他堅持著不敢躺下去,他知道,躺下去,自己的堅強之軀就不會再起來,就會在異國他鄉的土地上化為泥土。

楊雲依靠樹幹強撐著站直身,但剛挪動一步,支撐無力,“撲通”一聲摔倒了。楊雲平躺在高大的木棉樹下,眼望藍天,眼眶裏湧滿了晶瑩的淚花。

夜幕漸漸降臨,夜色籠罩了四周。天幕的星星眨閃著眼睛,皎潔的月光像孩子甜甜的笑容,透過層層疊疊的樹葉篩灑下來,給山梁增添了一絲亮色,蟲鳴聲此起彼伏,楊雲感到絕望和孤獨。

時間在一分一秒流逝,楊雲感覺自己的生命也在慢慢枯竭,他等待死神的臨近。他想到了父母,想到了戰友,想到了溫暖的家,可這一切都即將離他遠去了,他心中充滿了無奈和哀怨。

楊雲昏迷了三天,第四天(異域第十天)早晨,他被一陣鳥鳴聲驚醒。他睜開惺忪的睡眼,天還是那個天,樹還是那棵木棉樹,他發現自己居然沒死,頭不痛了,身子也不抖了,他覺得不可思議。他抬起身卻被眼前出現的黑影嚇了一跳,原來一頭“呼哧呼哧”噴腥臭氣味的黑熊,正用自己猩紅舌頭舔著他潰爛的傷口,大部分傷口愈合好轉了,小部分傷口正由黑熊的唾液滋潤著。

楊雲心中一熱,想抱抱它,發現渾身沒有一絲力氣。

黑熊看見楊雲醒來,“嗷”一聲長叫,歡欣地一蹶一拐向叢林深處去了。少頃,它口含一根芭蕉稈,拖到楊雲身邊,放到楊雲手上。楊雲感激點點頭,艱難托起芭蕉稈,擠出汁液放在嘴上吮吸,全身慢慢有了知覺。

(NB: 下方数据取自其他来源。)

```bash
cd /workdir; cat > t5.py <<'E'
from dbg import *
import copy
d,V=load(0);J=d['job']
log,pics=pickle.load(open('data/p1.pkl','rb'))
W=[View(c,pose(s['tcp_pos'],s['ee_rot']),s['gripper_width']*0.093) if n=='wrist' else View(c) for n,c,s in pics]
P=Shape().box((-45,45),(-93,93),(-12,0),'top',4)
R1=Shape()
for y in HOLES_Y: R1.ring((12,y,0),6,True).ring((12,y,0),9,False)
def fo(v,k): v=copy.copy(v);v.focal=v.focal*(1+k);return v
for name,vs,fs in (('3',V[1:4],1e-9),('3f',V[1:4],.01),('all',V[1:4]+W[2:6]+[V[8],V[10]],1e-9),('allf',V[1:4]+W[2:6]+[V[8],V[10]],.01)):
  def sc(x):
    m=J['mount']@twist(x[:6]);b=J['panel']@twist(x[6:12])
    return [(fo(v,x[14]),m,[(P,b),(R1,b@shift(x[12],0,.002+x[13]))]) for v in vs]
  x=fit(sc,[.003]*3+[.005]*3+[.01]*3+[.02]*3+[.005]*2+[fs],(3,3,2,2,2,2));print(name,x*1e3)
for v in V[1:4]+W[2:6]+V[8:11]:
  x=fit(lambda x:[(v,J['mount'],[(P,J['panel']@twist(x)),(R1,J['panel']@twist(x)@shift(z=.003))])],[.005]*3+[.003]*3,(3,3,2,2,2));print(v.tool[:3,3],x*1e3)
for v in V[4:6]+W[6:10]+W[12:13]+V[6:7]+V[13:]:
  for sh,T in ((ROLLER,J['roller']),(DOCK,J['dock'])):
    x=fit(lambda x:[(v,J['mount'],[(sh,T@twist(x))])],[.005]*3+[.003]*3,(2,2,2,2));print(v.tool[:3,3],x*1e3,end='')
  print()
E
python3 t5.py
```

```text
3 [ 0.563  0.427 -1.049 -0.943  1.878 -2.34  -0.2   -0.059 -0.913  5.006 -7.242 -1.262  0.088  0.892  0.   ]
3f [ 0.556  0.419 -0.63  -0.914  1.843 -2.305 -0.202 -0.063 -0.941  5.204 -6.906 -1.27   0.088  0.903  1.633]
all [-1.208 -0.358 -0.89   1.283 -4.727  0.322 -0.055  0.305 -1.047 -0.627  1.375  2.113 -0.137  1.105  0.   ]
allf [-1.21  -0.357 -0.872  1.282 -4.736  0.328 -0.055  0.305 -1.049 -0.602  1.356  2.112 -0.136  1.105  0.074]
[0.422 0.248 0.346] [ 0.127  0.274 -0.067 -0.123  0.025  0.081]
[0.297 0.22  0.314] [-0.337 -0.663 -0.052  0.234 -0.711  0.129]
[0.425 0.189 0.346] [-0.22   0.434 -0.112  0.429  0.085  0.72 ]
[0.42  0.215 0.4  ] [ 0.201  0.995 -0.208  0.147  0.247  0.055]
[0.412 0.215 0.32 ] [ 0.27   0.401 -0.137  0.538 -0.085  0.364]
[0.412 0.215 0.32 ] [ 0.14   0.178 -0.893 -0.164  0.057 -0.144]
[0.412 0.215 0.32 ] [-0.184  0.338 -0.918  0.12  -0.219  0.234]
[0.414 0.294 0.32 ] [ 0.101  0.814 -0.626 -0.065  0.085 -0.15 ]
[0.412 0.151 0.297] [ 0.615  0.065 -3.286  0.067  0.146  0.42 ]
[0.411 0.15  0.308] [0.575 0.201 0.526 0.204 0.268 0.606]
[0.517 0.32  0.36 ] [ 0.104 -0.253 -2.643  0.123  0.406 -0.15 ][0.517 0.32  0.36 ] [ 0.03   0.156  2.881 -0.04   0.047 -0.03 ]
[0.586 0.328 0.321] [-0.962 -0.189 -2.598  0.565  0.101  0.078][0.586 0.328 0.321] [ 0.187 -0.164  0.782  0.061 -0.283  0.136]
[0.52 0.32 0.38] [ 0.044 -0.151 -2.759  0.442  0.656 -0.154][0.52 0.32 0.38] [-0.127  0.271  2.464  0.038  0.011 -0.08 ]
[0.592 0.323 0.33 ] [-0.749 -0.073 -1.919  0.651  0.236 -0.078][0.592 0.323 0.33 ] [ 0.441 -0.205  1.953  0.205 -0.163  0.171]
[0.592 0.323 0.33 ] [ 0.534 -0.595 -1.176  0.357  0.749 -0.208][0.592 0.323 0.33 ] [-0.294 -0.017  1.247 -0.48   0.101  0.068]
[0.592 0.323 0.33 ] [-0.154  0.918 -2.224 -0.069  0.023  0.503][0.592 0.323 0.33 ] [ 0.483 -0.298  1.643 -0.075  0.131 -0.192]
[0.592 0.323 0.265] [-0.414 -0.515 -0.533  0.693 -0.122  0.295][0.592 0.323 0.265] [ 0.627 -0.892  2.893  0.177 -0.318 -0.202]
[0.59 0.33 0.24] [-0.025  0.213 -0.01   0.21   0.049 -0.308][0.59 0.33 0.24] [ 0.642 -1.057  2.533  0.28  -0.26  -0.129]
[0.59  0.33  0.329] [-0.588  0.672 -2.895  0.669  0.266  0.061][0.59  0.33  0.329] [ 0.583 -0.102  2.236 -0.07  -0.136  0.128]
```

楊雲躺了一天,吃了樹上掉下來的野果,身上有了些力氣。第二天(異域第十一天),他能坐起來了。黑熊坐在他不遠處,憨憨的大腦袋左右搖擺,黑眼睛一眨一眨,憨態可掬。楊雲想再次抱抱它,他動一動手,卻仍然沒有力氣。

第三天(異域第十二天)楊雲能夠站起來了,黑熊高興地圍在他身邊打轉。楊雲舉一舉手,終於可以伸出手去抱緊它了。他一把抱住了黑熊的大頭,臉貼在它的臉上,淌下了感激的淚水。黑熊則歡愉地叫著。

就要離開黑熊了,楊雲決定再次上路。他替黑熊梳理一遍黑毛,依依不舍送它遠去。黑熊歡快跳進叢林,楊雲再次淌了一臉淚水。

楊雲平穩了自己的情緒,繼續沿著山梁走向另一座山梁。山上陽光明媚,山風清拂。

哈尼山寨

楊雲翻過一座大山,太陽也快落到西山叢林了。楊雲在山梁上,終於看見山下有一片開闊地,開闊地邊有一片竹林,竹林裏有一個寨子,住著十多戶人家。楊雲按捺不住自己的激動,連日的求生逃命,奔跑勞累,今天終於有救了。他眼裏噙滿了熱淚。

楊雲稍作休息,揩了眼淚和汗水,隻身向山下奔去。

山寨越來越近,楊雲的腳步卻不由沉重起來,他發現自己雖然衣衫襤褸,帽徽還在,領章還在,自己有一身軍裝,證明自己仍是一名軍人。而越南打了幾十年仗,邊民早就武裝到了牙齒,我就這樣走進去,豈不是自投羅網。楊雲不敢輕易冒進,他摸到寨口,躲在寨外的芭蕉林,觀察寨內的動靜。這是一個典型的哈尼山寨,茅草屋由樹樁支撐,在中越邊界十分常見,哈尼族人的生活習性和風土人情在兩邊並無不同。寨外的土牆上寫著越語,有人影在寨內走動,楊雲在進與不進之間,未置可否。